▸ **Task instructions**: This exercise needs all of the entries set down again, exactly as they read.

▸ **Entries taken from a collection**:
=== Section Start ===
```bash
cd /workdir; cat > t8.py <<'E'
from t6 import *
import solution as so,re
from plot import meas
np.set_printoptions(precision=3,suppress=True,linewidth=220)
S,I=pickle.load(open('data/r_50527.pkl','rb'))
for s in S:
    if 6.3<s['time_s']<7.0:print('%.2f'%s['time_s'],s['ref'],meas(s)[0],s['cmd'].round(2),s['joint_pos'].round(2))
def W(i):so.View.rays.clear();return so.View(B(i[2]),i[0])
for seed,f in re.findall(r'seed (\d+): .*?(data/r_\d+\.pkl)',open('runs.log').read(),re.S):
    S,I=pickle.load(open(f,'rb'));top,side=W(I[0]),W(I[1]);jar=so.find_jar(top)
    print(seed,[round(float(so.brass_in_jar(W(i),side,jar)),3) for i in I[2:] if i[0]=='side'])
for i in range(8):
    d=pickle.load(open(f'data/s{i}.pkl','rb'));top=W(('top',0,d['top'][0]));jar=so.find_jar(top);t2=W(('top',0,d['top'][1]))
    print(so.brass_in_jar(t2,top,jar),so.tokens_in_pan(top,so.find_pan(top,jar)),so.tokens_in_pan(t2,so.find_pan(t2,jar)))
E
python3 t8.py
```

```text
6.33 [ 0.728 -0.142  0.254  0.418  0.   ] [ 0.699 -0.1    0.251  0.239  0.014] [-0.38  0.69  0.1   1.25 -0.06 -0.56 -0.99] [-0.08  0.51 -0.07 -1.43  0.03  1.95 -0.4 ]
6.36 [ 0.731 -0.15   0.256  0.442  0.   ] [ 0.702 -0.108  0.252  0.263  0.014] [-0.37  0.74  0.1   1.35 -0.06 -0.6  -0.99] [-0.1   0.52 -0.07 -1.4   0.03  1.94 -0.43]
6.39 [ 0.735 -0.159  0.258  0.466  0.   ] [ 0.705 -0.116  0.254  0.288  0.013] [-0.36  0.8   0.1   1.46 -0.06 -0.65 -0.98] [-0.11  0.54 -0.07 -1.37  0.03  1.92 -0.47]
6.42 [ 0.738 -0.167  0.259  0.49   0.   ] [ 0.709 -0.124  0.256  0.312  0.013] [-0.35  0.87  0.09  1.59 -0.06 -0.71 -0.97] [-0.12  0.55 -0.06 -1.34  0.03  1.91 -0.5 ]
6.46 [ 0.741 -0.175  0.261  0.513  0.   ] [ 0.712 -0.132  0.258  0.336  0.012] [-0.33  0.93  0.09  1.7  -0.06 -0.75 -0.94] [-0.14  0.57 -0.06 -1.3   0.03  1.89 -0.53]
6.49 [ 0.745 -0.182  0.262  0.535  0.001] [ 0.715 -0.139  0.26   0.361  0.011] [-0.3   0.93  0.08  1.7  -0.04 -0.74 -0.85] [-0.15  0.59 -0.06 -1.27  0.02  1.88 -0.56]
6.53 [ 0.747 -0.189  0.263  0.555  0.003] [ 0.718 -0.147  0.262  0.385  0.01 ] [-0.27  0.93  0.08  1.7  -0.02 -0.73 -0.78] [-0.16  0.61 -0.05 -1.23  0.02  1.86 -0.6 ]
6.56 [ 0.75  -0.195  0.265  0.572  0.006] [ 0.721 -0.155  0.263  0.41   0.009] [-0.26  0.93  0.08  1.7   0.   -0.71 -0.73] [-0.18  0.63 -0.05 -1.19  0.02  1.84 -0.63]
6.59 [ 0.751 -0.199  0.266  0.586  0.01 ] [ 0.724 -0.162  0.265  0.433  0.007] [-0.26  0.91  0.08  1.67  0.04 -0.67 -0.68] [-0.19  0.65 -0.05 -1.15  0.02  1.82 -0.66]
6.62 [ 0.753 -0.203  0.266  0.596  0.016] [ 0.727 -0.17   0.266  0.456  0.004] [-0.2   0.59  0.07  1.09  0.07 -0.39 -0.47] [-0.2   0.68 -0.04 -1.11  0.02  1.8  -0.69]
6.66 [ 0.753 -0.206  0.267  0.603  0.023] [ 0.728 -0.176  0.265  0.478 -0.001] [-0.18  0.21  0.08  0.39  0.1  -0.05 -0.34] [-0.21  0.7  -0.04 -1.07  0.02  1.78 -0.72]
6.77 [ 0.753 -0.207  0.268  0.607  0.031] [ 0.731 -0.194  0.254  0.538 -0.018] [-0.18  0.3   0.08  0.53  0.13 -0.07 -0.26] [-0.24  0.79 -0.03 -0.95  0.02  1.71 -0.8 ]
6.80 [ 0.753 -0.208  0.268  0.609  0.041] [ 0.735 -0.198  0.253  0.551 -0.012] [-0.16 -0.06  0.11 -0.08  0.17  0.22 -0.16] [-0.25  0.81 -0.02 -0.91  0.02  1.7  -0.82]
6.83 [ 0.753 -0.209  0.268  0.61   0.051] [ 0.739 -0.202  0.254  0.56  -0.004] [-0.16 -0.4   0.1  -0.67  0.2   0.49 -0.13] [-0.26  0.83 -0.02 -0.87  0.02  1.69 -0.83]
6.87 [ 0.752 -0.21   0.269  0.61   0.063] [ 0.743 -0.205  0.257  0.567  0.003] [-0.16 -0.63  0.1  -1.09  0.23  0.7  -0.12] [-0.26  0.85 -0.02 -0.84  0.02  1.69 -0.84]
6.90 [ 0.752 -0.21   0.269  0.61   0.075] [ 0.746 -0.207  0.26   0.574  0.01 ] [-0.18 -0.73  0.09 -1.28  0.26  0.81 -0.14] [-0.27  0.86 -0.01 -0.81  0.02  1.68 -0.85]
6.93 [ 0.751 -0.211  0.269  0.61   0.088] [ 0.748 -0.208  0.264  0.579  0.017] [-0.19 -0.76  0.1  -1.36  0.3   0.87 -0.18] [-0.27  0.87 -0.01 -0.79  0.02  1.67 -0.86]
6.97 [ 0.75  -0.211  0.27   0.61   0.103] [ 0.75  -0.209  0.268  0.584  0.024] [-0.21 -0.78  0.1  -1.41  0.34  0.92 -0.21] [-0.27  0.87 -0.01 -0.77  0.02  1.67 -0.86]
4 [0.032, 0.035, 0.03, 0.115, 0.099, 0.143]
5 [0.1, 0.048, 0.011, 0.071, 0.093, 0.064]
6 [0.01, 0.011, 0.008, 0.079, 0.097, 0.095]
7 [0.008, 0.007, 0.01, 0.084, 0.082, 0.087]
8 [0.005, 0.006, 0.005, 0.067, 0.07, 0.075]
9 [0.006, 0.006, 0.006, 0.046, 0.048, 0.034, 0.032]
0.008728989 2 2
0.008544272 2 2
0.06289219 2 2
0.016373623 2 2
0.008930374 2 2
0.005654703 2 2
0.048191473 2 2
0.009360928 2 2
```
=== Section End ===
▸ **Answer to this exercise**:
```bash
cd /workdir; cat > t8.py <<'E'
from t6 import *
import solution as so,re
from plot import meas
np.set_printoptions(precision=3,suppress=True,linewidth=220)
S,I=pickle.load(open('data/r_50527.pkl','rb'))
for s in S:
    if 6.3<s['time_s']<7.0:print('%.2f'%s['time_s'],s['ref'],meas(s)[0],s['cmd'].round(2),s['joint_pos'].round(2))
def W(i):so.View.rays.clear();return so.View(B(i[2]),i[0])
for seed,f in re.findall(r'seed (\d+): .*?(data/r_\d+\.pkl)',open('runs.log').read(),re.S):
    S,I=pickle.load(open(f,'rb'));top,side=W(I[0]),W(I[1]);jar=so.find_jar(top)
    print(seed,[round(float(so.brass_in_jar(W(i),side,jar)),3) for i in I[2:] if i[0]=='side'])
for i in range(8):
    d=pickle.load(open(f'data/s{i}.pkl','rb'));top=W(('top',0,d['top'][0]));jar=so.find_jar(top);t2=W(('top',0,d['top'][1]))
    print(so.brass_in_jar(t2,top,jar),so.tokens_in_pan(top,so.find_pan(top,jar)),so.tokens_in_pan(t2,so.find_pan(t2,jar)))
E
python3 t8.py
```

```text
6.33 [ 0.728 -0.142  0.254  0.418  0.   ] [ 0.699 -0.1    0.251  0.239  0.014] [-0.38  0.69  0.1   1.25 -0.06 -0.56 -0.99] [-0.08  0.51 -0.07 -1.43  0.03  1.95 -0.4 ]
6.36 [ 0.731 -0.15   0.256  0.442  0.   ] [ 0.702 -0.108  0.252  0.263  0.014] [-0.37  0.74  0.1   1.35 -0.06 -0.6  -0.99] [-0.1   0.52 -0.07 -1.4   0.03  1.94 -0.43]
6.39 [ 0.735 -0.159  0.258  0.466  0.   ] [ 0.705 -0.116  0.254  0.288  0.013] [-0.36  0.8   0.1   1.46 -0.06 -0.65 -0.98] [-0.11  0.54 -0.07 -1.37  0.03  1.92 -0.47]
6.42 [ 0.738 -0.167  0.259  0.49   0.   ] [ 0.709 -0.124  0.256  0.312  0.013] [-0.35  0.87  0.09  1.59 -0.06 -0.71 -0.97] [-0.12  0.55 -0.06 -1.34  0.03  1.91 -0.5 ]
6.46 [ 0.741 -0.175  0.261  0.513  0.   ] [ 0.712 -0.132  0.258  0.336  0.012] [-0.33  0.93  0.09  1.7  -0.06 -0.75 -0.94] [-0.14  0.57 -0.06 -1.3   0.03  1.89 -0.53]
6.49 [ 0.745 -0.182  0.262  0.535  0.001] [ 0.715 -0.139  0.26   0.361  0.011] [-0.3   0.93  0.08  1.7  -0.04 -0.74 -0.85] [-0.15  0.59 -0.06 -1.27  0.02  1.88 -0.56]
6.53 [ 0.747 -0.189  0.263  0.555  0.003] [ 0.718 -0.147  0.262  0.385  0.01 ] [-0.27  0.93  0.08  1.7  -0.02 -0.73 -0.78] [-0.16  0.61 -0.05 -1.23  0.02  1.86 -0.6 ]
6.56 [ 0.75  -0.195  0.265  0.572  0.006] [ 0.721 -0.155  0.263  0.41   0.009] [-0.26  0.93  0.08  1.7   0.   -0.71 -0.73] [-0.18  0.63 -0.05 -1.19  0.02  1.84 -0.63]
6.59 [ 0.751 -0.199  0.266  0.586  0.01 ] [ 0.724 -0.162  0.265  0.433  0.007] [-0.26  0.91  0.08  1.67  0.04 -0.67 -0.68] [-0.19  0.65 -0.05 -1.15  0.02  1.82 -0.66]
6.62 [ 0.753 -0.203  0.266  0.596  0.016] [ 0.727 -0.17   0.266  0.456  0.004] [-0.2   0.59  0.07  1.09  0.07 -0.39 -0.47] [-0.2   0.68 -0.04 -1.11  0.02  1.8  -0.69]
6.66 [ 0.753 -0.206  0.267  0.603  0.023] [ 0.728 -0.176  0.265  0.478 -0.001] [-0.18  0.21  0.08  0.39  0.1  -0.05 -0.34] [-0.21  0.7  -0.04 -1.07  0.02  1.78 -0.72]
6.77 [ 0.753 -0.207  0.268  0.607  0.031] [ 0.731 -0.194  0.254  0.538 -0.018] [-0.18  0.3   0.08  0.53  0.13 -0.07 -0.26] [-0.24  0.79 -0.03 -0.95  0.02  1.71 -0.8 ]
6.80 [ 0.753 -0.208  0.268  0.609  0.041] [ 0.735 -0.198  0.253  0.551 -0.012] [-0.16 -0.06  0.11 -0.08  0.17  0.22 -0.16] [-0.25  0.81 -0.02 -0.91  0.02  1.7  -0.82]
6.83 [ 0.753 -0.209  0.268  0.61   0.051] [ 0.739 -0.202  0.254  0.56  -0.004] [-0.16 -0.4   0.1  -0.67  0.2   0.49 -0.13] [-0.26  0.83 -0.02 -0.87  0.02  1.69 -0.83]
6.87 [ 0.752 -0.21   0.269  0.61   0.063] [ 0.743 -0.205  0.257  0.567  0.003] [-0.16 -0.63  0.1  -1.09  0.23  0.7  -0.12] [-0.26  0.85 -0.02 -0.84  0.02  1.69 -0.84]
6.90 [ 0.752 -0.21   0.269  0.61   0.075] [ 0.746 -0.207  0.26   0.574  0.01 ] [-0.18 -0.73  0.09 -1.28  0.26  0.81 -0.14] [-0.27  0.86 -0.01 -0.81  0.02  1.68 -0.85]
6.93 [ 0.751 -0.211  0.269  0.61   0.088] [ 0.748 -0.208  0.264  0.579  0.017] [-0.19 -0.76  0.1  -1.36  0.3   0.87 -0.18] [-0.27  0.87 -0.01 -0.79  0.02  1.67 -0.86]
6.97 [ 0.75  -0.211  0.27   0.61   0.103] [ 0.75  -0.209  0.268  0.584  0.024] [-0.21 -0.78  0.1  -1.41  0.34  0.92 -0.21] [-0.27  0.87 -0.01 -0.77  0.02  1.67 -0.86]
4 [0.032, 0.035, 0.03, 0.115, 0.099, 0.143]
5 [0.1, 0.048, 0.011, 0.071, 0.093, 0.064]
6 [0.01, 0.011, 0.008, 0.079, 0.097, 0.095]
7 [0.008, 0.007, 0.01, 0.084, 0.082, 0.087]
8 [0.005, 0.006, 0.005, 0.067, 0.07, 0.075]
9 [0.006, 0.006, 0.006, 0.046, 0.048, 0.034, 0.032]
0.008728989 2 2
0.008544272 2 2
0.06289219 2 2
0.016373623 2 2
0.008930374 2 2
0.005654703 2 2
0.048191473 2 2
0.009360928 2 2
```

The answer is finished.